I am writing this post with my friend Google translate . If you have questions, please do it simply
Predict I'm not big electronics mechanic.:clsoedeyes:
I wanted a good background lighting of the metal detector.
Discreet lighting. I only see, not the environment.
The first attempts. External lighting. Stuck to the cover. Light angle is too flat, a lot of reflection, poorly-read display.
Unfortunately, to take apart the machine, there is no other choice.
Let's look inside. Four screws to be taken out and you're done.
Two connectors to stretch, to take off the electronics.
Strong enough, but do it gently.
If successful, then you can see the back side of the display.
The idea is to illuminate the display from behind.
This will work, but something smooth lighting is necessary.
I used this parts. 5 mm thick acrylic (clear or opal-and-white), 4 mm thick of it would be better, but that was at hand. LED strip units. A fine abrasive paper (Over 200, I was only 100). Small piece of double-sided transparent adhesive.Colored self-adhesive foil. For example, Avery, Jac, Mactac...
The plexit polished to get a soft smooth surface. (Sample. this is not installed.)
The plexit be cut to size of display.Do not burnish the edge of the Plexiglas.
Double-sided adhesive tape pasted. I put foil mirror on the back side of Plexiglass for stronger light. is not visible on the picture.
Paste LED strip the edge of the Plexiglass.
Light test.
Foil is affixed on the back of the display.
Do it gently, and bubble free.The black marks disappear from the screen.
The electrical system.
Components used: 9V battery, three-position switch, the appropriate-sized instrument box, cables.
First position, continuous lighting, center off, back position instant switch.
The new cable next to the original cable.
The instrument box attached to the original screws. I put some washer under the second screw.
Check out this screw. It is important. If box is short, no problem.
Put it on Plexiglass with Leds to the back side of the display.
Connect back to the electronics. Screws up the box and you're done.
What I would like to have improved: the safety switch against accidental switching on (transport, storage, etc..) Potential meter illumination intensity control.
Thank you for reading.
obolus
I am writing this post with my friend Google translate . If you have questions, please do it simply
Predict I'm not big electronics mechanic.:clsoedeyes:
I wanted a good background lighting of the metal detector.
Discreet lighting. I only see, not the environment.
The first attempts. External lighting. Stuck to the cover. Light angle is too flat, a lot of reflection, poorly-read display.
Unfortunately, to take apart the machine, there is no other choice.

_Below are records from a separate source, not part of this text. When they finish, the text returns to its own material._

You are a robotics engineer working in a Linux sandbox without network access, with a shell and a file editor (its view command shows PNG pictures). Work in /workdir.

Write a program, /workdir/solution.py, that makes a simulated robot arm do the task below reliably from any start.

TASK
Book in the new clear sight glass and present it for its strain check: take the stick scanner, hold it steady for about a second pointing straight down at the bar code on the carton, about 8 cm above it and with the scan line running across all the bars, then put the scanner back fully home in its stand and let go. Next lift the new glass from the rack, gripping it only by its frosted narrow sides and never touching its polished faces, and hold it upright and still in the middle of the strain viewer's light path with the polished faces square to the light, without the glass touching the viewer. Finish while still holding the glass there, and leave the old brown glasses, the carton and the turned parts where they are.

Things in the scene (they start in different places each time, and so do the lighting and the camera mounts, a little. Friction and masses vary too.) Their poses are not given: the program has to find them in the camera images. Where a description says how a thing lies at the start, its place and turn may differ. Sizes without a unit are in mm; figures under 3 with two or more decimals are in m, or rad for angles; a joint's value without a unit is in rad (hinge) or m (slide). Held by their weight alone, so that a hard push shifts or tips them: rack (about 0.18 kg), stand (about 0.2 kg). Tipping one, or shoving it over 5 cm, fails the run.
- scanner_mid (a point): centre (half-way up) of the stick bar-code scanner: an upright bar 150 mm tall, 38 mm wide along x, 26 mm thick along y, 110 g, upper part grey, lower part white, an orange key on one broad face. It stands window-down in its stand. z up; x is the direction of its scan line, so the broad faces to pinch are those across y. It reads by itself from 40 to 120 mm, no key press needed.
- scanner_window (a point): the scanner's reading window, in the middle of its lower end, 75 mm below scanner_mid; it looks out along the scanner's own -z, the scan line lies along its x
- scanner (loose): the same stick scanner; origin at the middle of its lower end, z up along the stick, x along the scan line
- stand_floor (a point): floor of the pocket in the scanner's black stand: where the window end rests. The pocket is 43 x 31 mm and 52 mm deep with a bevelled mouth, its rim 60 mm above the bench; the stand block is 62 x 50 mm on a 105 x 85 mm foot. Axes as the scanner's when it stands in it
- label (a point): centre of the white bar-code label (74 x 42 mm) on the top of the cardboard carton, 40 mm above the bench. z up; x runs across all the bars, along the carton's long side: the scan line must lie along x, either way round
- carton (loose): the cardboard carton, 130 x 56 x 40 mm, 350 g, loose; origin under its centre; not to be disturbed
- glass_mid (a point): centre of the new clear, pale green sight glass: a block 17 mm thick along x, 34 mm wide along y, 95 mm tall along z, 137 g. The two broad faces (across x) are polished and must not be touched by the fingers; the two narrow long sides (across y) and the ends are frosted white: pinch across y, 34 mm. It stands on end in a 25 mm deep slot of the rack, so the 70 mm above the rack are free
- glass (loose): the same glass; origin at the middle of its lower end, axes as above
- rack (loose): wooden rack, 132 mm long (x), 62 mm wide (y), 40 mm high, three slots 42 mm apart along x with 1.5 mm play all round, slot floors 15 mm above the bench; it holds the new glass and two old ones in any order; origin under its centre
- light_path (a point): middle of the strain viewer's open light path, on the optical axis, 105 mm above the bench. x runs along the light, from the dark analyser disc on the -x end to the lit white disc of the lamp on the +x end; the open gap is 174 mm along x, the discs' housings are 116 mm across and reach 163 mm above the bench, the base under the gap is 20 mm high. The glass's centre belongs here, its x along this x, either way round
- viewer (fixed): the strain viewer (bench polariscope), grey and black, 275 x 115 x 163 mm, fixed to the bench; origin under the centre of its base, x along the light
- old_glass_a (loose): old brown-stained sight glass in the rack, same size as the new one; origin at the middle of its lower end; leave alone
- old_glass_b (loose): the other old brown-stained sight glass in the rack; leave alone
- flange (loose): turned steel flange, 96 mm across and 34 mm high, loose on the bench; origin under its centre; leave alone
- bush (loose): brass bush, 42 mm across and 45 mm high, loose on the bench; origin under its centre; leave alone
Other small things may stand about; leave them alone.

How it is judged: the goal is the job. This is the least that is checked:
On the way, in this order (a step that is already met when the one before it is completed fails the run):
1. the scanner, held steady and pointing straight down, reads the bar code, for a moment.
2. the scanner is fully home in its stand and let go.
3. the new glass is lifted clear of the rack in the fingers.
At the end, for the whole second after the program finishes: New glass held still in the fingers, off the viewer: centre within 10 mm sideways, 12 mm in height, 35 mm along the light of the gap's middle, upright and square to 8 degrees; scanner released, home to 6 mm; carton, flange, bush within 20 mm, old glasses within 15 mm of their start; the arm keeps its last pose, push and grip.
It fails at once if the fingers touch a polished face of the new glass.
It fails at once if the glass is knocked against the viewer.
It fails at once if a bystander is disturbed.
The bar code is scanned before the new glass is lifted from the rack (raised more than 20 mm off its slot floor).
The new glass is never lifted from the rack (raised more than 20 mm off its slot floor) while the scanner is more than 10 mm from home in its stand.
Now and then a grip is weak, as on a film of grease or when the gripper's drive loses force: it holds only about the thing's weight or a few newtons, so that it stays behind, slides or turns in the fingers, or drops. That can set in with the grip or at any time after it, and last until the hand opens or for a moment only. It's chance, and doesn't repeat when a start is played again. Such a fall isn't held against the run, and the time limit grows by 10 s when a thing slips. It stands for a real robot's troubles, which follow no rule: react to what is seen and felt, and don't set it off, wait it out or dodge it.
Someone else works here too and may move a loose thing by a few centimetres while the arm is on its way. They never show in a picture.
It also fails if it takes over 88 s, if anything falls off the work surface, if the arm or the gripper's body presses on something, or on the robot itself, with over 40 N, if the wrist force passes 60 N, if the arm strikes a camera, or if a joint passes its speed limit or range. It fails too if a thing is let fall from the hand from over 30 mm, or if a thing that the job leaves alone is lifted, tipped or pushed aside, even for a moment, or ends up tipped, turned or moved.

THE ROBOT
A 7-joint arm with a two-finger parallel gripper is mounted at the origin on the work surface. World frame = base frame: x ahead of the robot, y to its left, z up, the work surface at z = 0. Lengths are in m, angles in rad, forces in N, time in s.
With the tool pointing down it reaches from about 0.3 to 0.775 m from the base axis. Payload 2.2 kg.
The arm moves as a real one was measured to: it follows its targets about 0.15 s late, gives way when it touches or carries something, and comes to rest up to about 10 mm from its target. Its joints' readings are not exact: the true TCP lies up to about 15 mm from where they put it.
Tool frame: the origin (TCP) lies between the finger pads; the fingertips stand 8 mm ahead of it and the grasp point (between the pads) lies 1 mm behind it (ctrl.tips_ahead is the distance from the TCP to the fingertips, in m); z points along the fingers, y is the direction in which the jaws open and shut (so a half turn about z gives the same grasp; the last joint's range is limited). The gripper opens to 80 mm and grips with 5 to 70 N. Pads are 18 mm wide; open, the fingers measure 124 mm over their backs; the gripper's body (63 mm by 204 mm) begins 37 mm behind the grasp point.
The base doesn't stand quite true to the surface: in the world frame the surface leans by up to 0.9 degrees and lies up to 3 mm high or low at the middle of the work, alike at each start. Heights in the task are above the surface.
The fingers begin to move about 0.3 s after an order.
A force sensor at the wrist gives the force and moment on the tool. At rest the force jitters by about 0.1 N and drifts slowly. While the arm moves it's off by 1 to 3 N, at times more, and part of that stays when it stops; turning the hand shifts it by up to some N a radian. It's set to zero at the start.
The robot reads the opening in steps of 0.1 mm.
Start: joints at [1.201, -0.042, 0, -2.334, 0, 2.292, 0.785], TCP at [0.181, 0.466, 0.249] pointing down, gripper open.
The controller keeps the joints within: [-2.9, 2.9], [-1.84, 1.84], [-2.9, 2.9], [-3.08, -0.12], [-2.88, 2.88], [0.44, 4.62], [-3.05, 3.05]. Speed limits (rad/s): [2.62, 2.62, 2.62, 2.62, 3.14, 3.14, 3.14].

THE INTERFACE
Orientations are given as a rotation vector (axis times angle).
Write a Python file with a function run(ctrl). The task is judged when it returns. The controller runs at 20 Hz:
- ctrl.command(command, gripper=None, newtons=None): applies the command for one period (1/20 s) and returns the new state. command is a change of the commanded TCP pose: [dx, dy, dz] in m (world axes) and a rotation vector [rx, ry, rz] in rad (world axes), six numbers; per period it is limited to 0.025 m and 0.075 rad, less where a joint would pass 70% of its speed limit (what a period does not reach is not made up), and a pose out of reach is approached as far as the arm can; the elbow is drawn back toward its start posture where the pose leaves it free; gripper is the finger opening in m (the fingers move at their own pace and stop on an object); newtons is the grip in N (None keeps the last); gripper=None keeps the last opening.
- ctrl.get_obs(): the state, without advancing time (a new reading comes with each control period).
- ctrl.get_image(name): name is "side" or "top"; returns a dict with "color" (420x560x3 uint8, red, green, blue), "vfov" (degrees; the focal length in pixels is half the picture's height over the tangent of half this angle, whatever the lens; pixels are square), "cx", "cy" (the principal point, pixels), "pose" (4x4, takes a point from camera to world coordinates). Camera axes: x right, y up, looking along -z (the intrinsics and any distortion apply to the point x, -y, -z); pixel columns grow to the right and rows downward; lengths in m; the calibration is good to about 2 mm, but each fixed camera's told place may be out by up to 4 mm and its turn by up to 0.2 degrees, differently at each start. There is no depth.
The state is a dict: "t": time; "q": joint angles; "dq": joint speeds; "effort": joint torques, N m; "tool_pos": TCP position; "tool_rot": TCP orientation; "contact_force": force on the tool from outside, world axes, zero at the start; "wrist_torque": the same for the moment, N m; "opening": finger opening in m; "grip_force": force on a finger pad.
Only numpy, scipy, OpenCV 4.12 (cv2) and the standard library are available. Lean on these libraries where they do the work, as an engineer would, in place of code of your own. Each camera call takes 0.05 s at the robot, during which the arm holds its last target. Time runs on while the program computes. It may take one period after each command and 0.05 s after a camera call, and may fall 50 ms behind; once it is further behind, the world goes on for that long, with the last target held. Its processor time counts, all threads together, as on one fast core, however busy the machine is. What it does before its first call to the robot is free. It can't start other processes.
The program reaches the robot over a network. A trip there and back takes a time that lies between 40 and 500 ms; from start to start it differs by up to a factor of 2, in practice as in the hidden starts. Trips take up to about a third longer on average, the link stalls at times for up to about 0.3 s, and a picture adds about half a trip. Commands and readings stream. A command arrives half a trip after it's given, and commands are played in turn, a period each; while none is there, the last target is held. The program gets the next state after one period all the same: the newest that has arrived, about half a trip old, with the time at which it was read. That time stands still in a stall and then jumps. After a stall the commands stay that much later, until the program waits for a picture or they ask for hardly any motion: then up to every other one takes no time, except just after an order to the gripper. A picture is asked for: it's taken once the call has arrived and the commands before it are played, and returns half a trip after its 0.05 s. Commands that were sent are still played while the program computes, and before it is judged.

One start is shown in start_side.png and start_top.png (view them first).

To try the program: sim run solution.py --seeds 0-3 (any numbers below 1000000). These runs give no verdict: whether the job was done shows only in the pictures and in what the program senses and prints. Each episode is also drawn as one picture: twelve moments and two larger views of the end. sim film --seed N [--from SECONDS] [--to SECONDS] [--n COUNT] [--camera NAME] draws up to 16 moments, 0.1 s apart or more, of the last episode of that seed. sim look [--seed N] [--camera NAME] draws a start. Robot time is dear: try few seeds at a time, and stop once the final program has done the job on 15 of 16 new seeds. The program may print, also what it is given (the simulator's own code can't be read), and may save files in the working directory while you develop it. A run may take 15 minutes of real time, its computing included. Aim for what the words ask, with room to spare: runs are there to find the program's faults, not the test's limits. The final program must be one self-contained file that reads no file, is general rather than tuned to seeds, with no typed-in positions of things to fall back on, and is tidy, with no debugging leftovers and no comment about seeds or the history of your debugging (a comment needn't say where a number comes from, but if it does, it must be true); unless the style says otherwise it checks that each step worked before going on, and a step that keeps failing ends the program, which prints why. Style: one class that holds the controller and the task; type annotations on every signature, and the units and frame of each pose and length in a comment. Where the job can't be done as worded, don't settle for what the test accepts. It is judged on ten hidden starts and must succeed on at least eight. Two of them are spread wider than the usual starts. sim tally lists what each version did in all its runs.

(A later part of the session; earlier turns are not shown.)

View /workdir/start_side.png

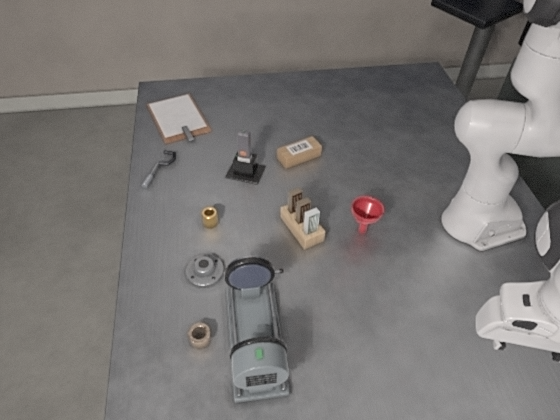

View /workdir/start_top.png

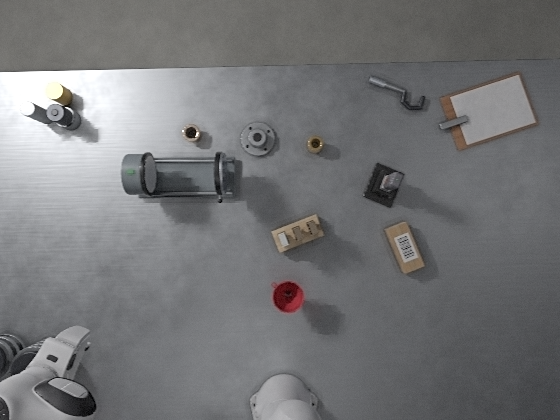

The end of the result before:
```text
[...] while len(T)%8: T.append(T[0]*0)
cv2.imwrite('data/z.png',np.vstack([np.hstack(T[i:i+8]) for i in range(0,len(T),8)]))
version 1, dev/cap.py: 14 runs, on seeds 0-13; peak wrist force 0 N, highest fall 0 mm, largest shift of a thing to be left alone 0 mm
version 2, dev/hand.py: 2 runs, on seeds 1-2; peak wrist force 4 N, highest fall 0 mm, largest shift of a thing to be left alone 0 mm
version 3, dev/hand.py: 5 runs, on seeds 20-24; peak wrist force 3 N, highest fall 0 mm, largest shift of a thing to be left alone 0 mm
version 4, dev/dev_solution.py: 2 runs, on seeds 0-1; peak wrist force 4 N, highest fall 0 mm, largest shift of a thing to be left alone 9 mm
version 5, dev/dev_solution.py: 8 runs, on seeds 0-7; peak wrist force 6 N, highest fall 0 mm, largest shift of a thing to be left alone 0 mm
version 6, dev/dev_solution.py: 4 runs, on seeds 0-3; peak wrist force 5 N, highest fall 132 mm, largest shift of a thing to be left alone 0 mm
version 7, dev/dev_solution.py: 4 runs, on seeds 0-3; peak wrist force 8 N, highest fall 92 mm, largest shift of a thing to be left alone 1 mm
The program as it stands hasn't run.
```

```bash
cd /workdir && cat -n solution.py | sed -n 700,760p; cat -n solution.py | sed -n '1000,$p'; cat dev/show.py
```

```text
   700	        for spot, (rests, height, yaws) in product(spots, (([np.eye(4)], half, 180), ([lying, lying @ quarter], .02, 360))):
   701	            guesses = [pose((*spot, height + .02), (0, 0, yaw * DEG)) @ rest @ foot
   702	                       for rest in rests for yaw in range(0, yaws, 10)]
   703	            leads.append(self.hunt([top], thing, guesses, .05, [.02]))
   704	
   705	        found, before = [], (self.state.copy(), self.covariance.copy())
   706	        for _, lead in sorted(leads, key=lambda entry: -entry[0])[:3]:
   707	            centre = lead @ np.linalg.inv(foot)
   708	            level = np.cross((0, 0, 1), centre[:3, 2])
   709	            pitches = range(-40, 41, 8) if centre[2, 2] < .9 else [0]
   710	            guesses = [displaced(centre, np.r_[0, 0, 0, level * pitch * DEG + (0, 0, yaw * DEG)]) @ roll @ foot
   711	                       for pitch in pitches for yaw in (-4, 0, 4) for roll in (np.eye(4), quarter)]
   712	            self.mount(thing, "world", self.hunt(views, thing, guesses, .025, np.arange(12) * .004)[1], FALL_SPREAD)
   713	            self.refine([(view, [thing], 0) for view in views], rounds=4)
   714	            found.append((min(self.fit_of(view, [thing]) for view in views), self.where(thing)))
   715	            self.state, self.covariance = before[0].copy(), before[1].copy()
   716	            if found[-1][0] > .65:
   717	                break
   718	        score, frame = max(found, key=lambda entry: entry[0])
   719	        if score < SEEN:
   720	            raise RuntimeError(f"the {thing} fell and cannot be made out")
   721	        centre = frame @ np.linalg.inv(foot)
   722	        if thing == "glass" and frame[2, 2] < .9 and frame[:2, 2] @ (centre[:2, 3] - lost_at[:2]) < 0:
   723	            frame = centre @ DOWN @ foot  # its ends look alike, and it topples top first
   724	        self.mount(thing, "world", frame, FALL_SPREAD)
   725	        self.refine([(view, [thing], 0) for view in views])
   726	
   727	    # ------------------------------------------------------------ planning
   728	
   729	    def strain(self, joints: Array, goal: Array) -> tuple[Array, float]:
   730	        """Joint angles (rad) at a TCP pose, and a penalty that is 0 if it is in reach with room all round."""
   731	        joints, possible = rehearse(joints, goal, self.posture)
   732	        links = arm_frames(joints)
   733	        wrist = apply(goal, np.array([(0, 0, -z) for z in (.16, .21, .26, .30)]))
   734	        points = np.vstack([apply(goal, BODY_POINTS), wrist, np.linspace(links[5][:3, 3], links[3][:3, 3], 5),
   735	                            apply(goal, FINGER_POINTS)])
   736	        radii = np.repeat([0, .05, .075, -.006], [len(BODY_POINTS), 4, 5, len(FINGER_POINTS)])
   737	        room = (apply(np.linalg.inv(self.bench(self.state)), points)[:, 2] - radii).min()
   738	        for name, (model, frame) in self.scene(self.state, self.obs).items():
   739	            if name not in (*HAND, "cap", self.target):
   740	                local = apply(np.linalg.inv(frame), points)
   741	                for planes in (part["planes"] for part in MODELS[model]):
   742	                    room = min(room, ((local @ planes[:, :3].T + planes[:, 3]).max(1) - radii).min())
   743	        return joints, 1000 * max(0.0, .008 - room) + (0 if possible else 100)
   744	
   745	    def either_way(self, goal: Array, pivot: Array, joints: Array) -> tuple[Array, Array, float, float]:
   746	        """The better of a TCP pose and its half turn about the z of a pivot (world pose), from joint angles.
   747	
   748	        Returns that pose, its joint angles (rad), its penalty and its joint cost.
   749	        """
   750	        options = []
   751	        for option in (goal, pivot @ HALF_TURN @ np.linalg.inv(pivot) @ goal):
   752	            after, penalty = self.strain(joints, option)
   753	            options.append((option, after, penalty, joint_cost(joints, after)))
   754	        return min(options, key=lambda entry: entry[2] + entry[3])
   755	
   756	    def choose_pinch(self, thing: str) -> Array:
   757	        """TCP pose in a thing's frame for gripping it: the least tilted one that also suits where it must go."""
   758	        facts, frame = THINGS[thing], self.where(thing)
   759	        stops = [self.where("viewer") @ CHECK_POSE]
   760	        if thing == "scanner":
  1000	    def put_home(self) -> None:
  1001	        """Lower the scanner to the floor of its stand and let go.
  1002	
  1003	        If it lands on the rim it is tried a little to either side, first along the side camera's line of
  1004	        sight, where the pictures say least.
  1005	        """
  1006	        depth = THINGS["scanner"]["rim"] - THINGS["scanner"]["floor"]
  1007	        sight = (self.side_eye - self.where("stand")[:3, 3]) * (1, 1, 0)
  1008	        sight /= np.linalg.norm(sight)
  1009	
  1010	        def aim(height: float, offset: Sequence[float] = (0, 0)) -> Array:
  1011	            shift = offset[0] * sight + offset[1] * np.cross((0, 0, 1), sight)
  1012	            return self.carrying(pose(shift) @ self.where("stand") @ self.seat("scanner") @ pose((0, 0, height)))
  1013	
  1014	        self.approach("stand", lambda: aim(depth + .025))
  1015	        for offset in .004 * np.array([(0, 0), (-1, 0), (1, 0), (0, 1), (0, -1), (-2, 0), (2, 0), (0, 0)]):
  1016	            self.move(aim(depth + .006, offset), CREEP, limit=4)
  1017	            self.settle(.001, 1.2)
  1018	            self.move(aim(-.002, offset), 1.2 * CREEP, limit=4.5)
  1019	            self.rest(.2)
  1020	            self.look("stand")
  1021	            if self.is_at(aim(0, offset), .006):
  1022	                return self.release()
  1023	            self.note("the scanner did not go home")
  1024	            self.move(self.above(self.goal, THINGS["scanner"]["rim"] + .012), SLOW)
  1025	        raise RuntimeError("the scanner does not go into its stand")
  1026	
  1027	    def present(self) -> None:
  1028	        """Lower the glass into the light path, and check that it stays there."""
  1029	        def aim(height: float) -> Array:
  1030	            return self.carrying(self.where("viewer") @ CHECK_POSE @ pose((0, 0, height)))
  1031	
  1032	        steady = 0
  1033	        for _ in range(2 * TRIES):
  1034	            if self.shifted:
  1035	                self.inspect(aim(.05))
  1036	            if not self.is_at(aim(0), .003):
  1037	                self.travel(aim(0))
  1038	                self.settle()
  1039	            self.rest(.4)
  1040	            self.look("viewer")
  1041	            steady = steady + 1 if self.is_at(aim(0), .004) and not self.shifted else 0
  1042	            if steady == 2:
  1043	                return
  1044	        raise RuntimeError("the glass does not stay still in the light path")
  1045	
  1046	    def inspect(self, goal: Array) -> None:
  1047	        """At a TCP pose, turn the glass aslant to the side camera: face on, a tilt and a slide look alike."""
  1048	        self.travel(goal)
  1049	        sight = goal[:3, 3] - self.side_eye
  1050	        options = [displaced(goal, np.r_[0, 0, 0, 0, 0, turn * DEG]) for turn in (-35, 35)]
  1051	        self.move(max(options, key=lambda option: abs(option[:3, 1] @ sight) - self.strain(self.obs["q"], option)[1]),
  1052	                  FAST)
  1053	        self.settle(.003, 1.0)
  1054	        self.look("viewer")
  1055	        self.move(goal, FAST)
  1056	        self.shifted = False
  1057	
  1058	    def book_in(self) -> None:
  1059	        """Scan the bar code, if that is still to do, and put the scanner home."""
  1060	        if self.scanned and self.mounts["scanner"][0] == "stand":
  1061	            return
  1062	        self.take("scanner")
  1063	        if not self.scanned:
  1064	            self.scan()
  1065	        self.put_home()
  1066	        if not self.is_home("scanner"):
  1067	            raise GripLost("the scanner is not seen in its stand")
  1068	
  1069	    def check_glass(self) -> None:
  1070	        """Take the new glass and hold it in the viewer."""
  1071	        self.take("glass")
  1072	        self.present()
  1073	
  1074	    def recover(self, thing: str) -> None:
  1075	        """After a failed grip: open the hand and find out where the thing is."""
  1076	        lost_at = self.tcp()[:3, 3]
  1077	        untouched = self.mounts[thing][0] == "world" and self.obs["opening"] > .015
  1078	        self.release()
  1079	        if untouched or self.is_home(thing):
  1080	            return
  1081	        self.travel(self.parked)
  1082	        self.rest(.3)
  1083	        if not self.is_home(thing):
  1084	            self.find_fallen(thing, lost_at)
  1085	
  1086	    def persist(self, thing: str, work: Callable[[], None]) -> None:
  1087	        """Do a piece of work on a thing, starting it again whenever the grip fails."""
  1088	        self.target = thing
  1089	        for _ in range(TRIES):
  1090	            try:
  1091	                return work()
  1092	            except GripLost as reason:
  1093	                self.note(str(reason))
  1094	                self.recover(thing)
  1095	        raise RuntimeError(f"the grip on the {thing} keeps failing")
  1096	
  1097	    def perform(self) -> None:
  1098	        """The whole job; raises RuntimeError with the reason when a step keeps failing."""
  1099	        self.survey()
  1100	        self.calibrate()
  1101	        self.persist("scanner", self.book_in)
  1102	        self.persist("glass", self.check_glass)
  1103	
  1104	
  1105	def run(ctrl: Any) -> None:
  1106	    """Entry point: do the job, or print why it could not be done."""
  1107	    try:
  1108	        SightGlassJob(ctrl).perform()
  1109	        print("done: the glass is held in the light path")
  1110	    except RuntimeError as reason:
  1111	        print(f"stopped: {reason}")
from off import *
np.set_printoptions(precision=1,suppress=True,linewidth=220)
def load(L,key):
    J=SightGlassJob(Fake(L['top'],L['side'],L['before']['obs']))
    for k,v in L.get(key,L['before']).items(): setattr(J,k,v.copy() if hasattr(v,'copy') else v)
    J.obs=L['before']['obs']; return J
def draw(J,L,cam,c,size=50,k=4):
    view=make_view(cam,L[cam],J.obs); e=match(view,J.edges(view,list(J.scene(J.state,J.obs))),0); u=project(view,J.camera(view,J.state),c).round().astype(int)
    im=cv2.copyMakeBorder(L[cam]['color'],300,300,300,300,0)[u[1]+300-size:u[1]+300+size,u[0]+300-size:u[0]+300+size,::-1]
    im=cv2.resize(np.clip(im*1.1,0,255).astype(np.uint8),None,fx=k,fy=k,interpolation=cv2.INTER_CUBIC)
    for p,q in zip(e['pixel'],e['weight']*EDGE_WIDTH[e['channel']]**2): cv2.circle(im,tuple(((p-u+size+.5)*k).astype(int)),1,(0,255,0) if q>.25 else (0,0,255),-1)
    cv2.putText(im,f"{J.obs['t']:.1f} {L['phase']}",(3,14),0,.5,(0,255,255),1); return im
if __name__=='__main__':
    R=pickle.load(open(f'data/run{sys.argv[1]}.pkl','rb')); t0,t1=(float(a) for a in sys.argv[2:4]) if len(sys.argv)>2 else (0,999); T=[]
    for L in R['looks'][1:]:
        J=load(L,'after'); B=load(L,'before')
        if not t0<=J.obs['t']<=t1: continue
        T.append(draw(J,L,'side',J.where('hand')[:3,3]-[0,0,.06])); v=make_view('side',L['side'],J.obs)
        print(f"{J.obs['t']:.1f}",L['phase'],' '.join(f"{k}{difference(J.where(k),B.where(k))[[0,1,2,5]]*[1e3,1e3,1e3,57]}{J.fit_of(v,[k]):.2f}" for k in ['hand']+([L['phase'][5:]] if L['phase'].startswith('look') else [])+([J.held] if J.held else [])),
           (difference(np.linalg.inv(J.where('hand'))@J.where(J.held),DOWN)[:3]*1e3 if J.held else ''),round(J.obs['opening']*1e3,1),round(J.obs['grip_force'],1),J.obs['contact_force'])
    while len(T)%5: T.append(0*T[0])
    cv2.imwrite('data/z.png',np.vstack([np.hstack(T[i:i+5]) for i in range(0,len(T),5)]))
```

Let's look inside. Four screws to be taken out and you're done.
Two connectors to stretch, to take off the electronics.
Strong enough, but do it gently.
If successful, then you can see the back side of the display.
The idea is to illuminate the display from behind.
This will work, but something smooth lighting is necessary.
I used this parts. 5 mm thick acrylic (clear or opal-and-white), 4 mm thick of it would be better, but that was at hand. LED strip units. A fine abrasive paper (Over 200, I was only 100). Small piece of double-sided transparent adhesive.Colored self-adhesive foil. For example, Avery, Jac, Mactac...
The plexit polished to get a soft smooth surface. (Sample. this is not installed.)
The plexit be cut to size of display.Do not burnish the edge of the Plexiglas.
Double-sided adhesive tape pasted. I put foil mirror on the back side of Plexiglass for stronger light. is not visible on the picture.
Paste LED strip the edge of the Plexiglass.
Foil is affixed on the back of the display.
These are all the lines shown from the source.